Logozoa (textual organisms, or word animals) take the form of aphorisms, anti-aphorisms, maxims, minims, neokoans, sayings, left-unsaids, proverbialisms, poemlets, microtales, instant fables, and other varieties of conceptual riffs. More than 375 of these creatures reside at Logozoa.com where visitors can download them in PDF format for printing onto standard label sheets.

The Logozoo at Logozoa.com provides a natural-habitat preserve and showcase for photographs of Logozoa stickers. Currently the Zoo holds over 475 photos contributed by numerous photographers from around the world.

And there’s more. An E-Dopt-a-Zoa feature allows you to paste an ever-changing virtual sticker onto your own Web site, and a pair of oracles provide Logozoa in response to your questions.

http://logozoa.com

1001 Nights Cast: A Durational Performance

ELO member Barbara Campbell recently passed the one year benchmark in her performance/writing project 1001 nights cast. Campbell’s first webcast was performed from Paris on June 21st, 2005 and continues for 1001 nights.

“In 1001 nights cast, Barbara Campbell performs a short text-based work for 1001 consecutive nights. The performance is relayed as a live webcast to anyone, anywhere, who is logged onto to http://1001.net.au at the appointed time, that is, sunset at the artist’s location.”

Reinterpreting and expanding the story of Scheherazade, the daily process of 1001 nights cast begins each morning when Campbell reads news coming out of the Middle East; she selects a phrase from her reading that “generates potential.” Campbell then renders the selected phrase in watercolor and posts the painted image of the phrase on the website. Visitors who choose to participate in the project are “invited to write a story using that day’s prompt in a submission of up to 1001 words. The writing deadline expires three hours before that night’s performance.”

To explore and/or participate in the project, visit http://1001.net.au

A New Interactive Fiction Trio, in Inform 7

As announced on Usenet, three pieces of interactive fiction have just been released. All are written in Inform 7, the soon-to-be-released IF development system from the creator of the original, widely-used Inform.

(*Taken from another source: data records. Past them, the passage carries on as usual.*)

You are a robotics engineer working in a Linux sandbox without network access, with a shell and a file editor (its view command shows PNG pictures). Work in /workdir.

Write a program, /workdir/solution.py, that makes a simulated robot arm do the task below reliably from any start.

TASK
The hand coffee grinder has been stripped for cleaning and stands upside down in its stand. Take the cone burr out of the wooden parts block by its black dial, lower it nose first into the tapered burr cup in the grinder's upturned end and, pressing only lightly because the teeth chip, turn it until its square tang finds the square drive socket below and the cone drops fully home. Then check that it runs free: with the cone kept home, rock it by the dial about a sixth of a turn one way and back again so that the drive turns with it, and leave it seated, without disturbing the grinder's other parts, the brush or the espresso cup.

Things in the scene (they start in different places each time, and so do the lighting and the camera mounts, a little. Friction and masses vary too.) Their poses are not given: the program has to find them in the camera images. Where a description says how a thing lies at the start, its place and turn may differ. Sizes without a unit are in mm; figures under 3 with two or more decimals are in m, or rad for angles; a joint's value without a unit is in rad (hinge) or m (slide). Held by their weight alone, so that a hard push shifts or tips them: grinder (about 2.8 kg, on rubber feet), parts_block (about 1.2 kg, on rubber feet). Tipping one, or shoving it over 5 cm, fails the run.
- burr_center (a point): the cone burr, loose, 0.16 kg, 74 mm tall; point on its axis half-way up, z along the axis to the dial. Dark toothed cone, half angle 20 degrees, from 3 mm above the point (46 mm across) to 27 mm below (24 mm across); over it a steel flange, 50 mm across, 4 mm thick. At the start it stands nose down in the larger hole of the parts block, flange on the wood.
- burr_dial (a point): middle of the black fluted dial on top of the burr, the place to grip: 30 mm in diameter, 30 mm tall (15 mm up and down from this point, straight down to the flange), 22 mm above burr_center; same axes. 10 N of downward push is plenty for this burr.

Leading IF author Emily Short has released two new Inform 7 games, and Graham Nelson, the author who is behind Inform and Inform 7, has provided a new work of interactive fiction, too. Graham Nelson’s piece is entitled The Reliques of Tolti-Aph. Emily Short’s are Damnatio Memoriae (set in the Savoir-Faire universe) and Bronze (a “fractured fairy tale” based on the legend of beauty and the beast). They come with lavish virtual “feelies” – supplementary items – such as illustrated PDF manuals, a map, and a even a walkthrough in one case. Among these materials can be found Emily Short’s very useful introductory text IF Instruction Manual; there are similar instructions in the Bronze manual, too.

A new container format, zblorb, encapsulates the zcode file along with cover art and metadata. Because of this, Mac users who use Zoom as their interpreter will need the very latest version, Zoom 1.0.5 alpha 1.

Shifting Stories in “23,040 Bridges”

Adam Cadre’s “23,040 Bridges” provides a combinatoric explosion of different stories, asking the reader to rank how culpable each of five characters is in the death of the main character. Read and rank the characters; Cadre is collecting statistics now on how people assign guilt in the many different versions of the story. The statistics from readers’ judgments will be made available soon.

Interactive Fiction Competition Wraps Up, Covered in The Wall Street Journal

This year’s Interactive Fiction Competition, the 11th annual “comp,” was won by Jason Devlin’s Vespers. There was a tie for second place between Beyond, a game by Italian authors Roberto Grassi, Paolo Lucchesi and Alessandro Peretti, and A New Life by Alexandre Owen Muñiz. Voting in the competition was open to the public; more than 100 people downloaded the competition entries, interacted with at least five, and voted. The full results have been posted; all the pieces entered remain available for free download.

The IF Comp was covered in The Wall Street Journal this year in an article by Vauhini Vara.